Leo is a witty, charming hero, but I found him harder to like to start with (not helped by the fact that he acts cruelly towards Juno on a couple of occasions.) There’s no doubt he’s constrained by duty and responsibility, and also by his own view that he needs his life not to be “messy”, but it wasn’t until the second half of the book that I really started to like him, once we started to see his more vulnerable, less pig-headed side, the real man beneath the veneer, the man who loved deeply and has never really stopped.

Mia Vincy is a terrific writer – in fact, she’s one of the handful of writers of historical romance I still read – who knows how to craft interesting, well-developed characters and imbue them with warmth and charm, and to introduce conflict into a story in a way that is dictated by the characters rather than any particular plotline. I liked Juno and Leo individually and as a couple and I enjoyed the book as a whole, but the pacing is on the slow side, especially in the first half, and the second seemed like a race to the finish. I also can’t deny that this is one of those stories that couldn’t exist if the protagonists had just had a simple conversation, and came away thinking that perhaps it might have worked better as a novella.

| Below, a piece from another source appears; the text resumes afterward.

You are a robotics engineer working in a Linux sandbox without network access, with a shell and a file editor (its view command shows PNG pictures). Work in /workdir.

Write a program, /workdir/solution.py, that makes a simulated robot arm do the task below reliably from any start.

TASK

That said, getting to listen to Kate Reading for eleven hours can never be a bad thing! As I’ve gravitated away from m/f romances, I’ve listened to her less frequently than I used to, but she’s every bit as good as I remember, and delivers a consistently excellent performance here. Her portrayal of Juno is especially good, really capturing the character’s zest for life and generous spirit, and Leo sounds exactly as he should, complete with that slight aristocratic drawl and deadpan delivery of witticisms Ms. Reading is so very good at. She’s equally good when it comes to conveying the true emotions motivating the characters – despair, anguish, passion – and at creating and clearly differentiating a large-ish secondary cast which includes stuffy old Earls, gossipy (and vindictive) matrons, proper young ladies and a wonderfully louche former soldier – who happens to be Leo’s half-brother.

A Scandalous Kind of Duke isn’t my favourite book by this author and lacks the humour and vitality of the other books in the Longhope Abbey series, but Kate Reading’s performance kept me engaged through the slower parts, and if you, like me, miss the days of really good historical romance (in which the word ‘historical’ was not so often ignored) then this one might be a good bet.